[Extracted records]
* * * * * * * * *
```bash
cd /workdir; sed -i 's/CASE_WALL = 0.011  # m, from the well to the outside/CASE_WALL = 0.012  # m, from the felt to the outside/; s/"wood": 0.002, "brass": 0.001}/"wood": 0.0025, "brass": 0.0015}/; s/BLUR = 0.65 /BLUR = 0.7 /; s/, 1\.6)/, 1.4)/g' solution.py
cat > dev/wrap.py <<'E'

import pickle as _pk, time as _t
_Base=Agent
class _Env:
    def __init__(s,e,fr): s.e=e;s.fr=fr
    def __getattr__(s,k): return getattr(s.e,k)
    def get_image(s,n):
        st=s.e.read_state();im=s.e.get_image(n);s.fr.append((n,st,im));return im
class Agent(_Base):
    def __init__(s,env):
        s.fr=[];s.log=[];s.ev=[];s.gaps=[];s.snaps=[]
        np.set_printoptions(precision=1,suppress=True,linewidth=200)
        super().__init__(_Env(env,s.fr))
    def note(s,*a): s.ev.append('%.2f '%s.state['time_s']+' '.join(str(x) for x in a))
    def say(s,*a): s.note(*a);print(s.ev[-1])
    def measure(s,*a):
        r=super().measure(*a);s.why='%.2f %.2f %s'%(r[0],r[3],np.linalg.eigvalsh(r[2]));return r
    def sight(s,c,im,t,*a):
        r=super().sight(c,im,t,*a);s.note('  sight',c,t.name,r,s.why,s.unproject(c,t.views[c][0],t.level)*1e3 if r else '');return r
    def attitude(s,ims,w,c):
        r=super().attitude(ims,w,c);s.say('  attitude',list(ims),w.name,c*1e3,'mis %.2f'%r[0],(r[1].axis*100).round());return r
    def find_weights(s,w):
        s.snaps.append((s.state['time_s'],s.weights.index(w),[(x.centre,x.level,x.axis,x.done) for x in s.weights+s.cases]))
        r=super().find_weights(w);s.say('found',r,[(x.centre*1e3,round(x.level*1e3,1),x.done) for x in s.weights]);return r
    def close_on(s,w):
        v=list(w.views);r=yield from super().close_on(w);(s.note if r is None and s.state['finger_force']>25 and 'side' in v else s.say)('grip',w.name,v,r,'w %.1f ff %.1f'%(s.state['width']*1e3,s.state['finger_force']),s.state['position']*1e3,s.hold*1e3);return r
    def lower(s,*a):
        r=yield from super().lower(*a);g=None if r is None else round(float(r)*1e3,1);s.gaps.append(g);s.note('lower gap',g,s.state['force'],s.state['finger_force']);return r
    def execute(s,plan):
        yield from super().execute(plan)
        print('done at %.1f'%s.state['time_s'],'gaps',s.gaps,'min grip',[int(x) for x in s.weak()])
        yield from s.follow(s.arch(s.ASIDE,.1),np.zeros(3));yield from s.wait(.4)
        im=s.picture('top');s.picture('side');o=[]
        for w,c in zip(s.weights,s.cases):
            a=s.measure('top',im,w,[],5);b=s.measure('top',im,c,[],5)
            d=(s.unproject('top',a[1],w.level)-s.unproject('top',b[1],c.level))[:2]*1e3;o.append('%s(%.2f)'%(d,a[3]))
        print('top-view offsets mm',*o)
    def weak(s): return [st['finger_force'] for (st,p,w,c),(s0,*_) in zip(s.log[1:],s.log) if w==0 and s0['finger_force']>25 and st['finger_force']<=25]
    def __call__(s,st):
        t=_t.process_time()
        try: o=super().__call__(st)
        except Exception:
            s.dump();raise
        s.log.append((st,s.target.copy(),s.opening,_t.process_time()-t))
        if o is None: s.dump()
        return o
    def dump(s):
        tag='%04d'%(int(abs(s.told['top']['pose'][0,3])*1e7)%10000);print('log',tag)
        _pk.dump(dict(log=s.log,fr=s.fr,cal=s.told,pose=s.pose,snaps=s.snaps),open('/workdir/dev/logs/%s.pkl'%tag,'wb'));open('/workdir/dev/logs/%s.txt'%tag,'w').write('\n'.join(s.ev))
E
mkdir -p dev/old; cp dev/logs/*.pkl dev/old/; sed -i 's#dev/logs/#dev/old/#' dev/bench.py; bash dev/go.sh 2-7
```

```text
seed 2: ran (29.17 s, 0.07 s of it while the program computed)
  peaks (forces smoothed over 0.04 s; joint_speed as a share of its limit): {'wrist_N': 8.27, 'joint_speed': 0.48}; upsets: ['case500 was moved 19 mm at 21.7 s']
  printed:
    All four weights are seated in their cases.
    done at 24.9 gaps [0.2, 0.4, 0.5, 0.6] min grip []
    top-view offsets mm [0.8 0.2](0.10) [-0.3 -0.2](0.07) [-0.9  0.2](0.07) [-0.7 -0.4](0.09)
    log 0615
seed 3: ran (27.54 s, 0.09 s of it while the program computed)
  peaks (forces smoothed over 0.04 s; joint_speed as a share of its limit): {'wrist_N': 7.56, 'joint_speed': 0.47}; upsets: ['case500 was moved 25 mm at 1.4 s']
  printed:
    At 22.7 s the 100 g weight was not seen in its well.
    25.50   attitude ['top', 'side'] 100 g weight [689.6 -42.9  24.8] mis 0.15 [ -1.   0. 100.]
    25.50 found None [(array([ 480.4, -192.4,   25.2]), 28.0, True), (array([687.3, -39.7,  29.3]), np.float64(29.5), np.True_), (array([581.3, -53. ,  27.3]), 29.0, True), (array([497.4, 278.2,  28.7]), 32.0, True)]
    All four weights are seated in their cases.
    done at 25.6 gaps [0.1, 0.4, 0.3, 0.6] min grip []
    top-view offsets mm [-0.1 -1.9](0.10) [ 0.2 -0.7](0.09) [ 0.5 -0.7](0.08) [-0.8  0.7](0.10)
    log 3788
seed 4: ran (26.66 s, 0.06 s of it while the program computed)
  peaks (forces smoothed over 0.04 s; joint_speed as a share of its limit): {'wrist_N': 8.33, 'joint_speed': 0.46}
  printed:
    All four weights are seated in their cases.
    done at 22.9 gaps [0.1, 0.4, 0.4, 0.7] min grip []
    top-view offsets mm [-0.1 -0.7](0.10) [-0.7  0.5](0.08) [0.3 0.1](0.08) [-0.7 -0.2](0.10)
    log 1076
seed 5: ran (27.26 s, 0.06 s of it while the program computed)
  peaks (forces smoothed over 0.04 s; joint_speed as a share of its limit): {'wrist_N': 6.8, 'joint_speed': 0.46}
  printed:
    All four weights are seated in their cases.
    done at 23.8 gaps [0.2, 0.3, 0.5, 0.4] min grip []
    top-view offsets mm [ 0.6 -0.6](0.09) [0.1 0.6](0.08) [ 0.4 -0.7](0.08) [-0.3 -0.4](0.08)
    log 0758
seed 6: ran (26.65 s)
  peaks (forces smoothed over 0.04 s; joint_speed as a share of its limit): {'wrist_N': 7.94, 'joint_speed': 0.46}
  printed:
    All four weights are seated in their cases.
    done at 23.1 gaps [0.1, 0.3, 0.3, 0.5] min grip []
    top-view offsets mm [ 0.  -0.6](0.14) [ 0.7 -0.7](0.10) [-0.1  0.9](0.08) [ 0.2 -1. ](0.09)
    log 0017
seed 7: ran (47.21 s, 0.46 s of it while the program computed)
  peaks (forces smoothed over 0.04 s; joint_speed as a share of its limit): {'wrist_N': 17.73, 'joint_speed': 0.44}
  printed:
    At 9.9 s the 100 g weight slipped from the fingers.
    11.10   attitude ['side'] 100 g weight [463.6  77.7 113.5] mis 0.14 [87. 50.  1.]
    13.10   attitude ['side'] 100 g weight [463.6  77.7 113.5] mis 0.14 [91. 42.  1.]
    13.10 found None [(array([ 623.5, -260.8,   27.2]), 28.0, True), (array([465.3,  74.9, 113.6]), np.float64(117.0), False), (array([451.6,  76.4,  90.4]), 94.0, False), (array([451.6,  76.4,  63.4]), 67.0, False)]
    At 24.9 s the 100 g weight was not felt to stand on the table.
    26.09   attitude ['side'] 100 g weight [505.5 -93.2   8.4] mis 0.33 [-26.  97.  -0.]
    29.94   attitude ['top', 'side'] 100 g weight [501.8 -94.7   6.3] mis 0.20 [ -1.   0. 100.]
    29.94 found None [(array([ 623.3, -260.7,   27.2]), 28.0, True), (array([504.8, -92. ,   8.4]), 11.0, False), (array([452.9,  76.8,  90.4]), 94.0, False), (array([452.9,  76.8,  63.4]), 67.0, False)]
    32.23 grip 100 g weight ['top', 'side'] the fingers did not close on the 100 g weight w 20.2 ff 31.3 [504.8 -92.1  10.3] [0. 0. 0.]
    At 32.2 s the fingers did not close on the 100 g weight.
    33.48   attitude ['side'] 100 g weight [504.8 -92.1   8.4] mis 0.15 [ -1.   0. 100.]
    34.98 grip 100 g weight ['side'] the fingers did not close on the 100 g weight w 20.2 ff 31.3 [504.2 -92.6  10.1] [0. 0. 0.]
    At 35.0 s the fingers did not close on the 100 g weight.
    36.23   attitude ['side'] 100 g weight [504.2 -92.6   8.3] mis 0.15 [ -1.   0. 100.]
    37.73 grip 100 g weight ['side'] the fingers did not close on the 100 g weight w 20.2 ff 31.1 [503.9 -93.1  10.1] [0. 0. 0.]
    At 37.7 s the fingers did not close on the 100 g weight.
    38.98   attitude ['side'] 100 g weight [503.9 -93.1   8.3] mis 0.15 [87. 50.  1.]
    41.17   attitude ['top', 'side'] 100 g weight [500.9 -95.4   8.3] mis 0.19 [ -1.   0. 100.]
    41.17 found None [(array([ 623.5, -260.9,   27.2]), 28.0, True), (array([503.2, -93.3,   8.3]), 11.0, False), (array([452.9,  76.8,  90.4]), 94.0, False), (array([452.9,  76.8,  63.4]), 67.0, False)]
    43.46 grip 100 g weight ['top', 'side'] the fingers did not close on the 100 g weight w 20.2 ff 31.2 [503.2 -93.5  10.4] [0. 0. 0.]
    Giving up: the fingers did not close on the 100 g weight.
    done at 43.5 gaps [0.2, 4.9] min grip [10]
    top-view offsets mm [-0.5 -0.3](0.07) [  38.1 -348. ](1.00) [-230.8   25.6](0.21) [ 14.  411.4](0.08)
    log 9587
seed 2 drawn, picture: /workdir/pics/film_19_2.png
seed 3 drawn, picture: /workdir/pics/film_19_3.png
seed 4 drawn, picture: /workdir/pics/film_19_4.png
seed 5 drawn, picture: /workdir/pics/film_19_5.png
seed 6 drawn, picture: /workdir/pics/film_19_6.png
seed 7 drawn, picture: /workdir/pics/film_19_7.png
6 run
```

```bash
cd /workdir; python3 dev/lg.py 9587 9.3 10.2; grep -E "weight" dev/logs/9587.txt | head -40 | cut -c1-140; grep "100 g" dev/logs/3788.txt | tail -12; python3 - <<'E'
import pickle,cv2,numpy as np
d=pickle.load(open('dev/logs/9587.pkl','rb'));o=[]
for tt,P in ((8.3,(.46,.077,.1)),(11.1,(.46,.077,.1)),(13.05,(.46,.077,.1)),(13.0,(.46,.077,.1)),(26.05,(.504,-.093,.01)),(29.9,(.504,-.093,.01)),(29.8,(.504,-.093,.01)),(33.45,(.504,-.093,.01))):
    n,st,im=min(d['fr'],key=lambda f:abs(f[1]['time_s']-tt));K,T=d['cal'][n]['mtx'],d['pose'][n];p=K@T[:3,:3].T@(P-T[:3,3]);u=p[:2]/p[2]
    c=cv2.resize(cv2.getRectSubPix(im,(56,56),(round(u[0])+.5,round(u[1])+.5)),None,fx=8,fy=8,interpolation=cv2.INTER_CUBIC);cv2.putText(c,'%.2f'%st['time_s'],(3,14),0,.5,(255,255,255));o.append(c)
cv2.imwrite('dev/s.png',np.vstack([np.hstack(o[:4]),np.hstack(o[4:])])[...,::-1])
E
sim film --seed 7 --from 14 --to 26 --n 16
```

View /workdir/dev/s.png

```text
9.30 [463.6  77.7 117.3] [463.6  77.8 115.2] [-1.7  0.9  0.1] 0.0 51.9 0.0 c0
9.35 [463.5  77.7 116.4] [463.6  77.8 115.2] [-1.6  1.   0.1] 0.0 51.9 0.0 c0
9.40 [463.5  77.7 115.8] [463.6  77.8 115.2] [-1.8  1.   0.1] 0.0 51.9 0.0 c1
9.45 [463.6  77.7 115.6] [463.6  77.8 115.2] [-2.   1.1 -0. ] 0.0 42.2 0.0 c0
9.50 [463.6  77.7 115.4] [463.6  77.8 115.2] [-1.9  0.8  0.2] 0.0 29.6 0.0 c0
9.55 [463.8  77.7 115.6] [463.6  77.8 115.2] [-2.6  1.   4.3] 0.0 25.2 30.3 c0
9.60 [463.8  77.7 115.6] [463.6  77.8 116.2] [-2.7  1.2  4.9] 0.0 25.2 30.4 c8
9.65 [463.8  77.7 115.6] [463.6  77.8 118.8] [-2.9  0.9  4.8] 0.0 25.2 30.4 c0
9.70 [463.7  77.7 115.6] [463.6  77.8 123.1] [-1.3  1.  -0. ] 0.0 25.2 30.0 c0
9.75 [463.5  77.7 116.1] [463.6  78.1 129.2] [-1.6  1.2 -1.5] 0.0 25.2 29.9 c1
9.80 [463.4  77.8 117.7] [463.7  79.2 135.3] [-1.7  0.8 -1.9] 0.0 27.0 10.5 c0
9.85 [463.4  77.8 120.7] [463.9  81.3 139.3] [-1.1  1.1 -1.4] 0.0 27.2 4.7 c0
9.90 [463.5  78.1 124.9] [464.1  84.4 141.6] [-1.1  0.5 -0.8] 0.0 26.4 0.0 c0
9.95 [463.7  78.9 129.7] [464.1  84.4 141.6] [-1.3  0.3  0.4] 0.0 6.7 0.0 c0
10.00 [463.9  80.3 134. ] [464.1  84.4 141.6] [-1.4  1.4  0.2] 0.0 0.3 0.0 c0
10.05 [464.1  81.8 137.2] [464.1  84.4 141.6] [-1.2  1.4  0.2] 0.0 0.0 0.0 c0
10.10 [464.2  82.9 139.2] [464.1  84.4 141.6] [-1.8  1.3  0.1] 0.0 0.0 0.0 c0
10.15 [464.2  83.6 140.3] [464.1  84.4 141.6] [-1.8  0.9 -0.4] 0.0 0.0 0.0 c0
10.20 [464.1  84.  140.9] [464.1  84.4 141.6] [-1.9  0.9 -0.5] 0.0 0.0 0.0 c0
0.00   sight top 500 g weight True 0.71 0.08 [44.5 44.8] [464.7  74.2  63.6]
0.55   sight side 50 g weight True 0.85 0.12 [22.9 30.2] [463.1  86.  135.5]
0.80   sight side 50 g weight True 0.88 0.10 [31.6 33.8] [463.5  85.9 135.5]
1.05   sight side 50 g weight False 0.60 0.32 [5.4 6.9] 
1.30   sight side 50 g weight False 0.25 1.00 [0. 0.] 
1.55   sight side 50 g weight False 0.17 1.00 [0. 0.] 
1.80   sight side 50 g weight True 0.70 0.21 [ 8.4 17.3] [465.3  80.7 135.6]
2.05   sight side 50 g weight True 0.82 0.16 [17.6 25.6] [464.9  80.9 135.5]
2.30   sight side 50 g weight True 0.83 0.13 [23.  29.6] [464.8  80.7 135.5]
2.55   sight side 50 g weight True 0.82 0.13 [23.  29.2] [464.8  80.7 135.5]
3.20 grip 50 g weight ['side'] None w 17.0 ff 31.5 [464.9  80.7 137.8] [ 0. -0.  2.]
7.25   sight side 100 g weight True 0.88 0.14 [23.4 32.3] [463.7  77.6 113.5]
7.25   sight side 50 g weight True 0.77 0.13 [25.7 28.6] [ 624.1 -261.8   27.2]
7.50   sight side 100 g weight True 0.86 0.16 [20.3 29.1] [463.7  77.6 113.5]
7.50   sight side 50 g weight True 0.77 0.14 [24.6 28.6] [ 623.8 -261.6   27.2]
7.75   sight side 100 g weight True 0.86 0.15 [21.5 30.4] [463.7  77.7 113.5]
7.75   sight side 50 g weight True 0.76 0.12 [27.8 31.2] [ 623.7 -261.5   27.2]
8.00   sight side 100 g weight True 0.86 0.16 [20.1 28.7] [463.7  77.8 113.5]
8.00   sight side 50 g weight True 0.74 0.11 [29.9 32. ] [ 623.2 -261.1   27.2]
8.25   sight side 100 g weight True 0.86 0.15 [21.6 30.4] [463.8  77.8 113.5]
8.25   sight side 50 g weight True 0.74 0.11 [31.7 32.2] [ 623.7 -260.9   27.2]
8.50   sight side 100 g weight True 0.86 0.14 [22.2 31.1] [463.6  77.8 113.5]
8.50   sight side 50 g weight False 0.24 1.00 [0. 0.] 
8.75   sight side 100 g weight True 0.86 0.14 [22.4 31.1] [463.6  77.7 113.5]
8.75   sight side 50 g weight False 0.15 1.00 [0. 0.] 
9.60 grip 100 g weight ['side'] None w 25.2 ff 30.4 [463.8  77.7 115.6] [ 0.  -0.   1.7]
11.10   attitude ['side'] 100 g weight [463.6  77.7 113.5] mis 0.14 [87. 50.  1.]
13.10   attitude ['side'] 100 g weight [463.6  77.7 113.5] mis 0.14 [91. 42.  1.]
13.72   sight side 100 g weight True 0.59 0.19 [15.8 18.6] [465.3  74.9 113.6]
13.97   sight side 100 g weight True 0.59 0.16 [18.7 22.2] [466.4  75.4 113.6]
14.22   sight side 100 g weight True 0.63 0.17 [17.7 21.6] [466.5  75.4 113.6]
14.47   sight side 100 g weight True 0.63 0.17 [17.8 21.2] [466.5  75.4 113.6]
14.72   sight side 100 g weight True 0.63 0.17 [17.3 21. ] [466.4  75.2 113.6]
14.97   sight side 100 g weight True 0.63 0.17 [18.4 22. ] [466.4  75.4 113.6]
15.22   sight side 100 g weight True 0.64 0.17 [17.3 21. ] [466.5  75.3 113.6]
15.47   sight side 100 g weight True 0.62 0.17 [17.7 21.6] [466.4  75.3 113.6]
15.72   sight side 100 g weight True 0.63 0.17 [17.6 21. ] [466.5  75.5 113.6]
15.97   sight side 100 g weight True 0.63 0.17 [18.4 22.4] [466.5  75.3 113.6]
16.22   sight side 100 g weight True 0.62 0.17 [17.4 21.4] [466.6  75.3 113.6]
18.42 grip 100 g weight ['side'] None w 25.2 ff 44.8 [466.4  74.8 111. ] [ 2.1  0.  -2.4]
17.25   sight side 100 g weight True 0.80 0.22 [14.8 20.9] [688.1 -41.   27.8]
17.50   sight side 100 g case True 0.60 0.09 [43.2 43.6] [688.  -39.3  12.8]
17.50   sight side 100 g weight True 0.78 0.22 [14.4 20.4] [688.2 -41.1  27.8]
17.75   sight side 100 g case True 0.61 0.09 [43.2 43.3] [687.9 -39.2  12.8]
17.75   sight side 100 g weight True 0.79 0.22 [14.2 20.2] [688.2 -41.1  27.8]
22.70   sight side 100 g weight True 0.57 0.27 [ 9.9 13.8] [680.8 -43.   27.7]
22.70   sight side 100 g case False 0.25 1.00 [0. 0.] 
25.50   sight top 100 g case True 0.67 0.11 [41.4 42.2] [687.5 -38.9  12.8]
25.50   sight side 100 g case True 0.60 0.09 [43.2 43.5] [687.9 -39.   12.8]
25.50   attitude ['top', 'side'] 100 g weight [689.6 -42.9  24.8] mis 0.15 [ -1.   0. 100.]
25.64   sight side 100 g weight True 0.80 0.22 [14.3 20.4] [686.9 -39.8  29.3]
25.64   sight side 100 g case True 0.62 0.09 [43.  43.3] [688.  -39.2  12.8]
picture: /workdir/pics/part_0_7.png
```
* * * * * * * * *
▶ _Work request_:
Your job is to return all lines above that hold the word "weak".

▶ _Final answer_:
        print('done at %.1f'%s.state['time_s'],'gaps',s.gaps,'min grip',[int(x) for x in s.weak()])
    def weak(s): return [st['finger_force'] for (st,p,w,c),(s0,*_) in zip(s.log[1:],s.log) if w==0 and s0['finger_force']>25 and st['finger_force']<=25]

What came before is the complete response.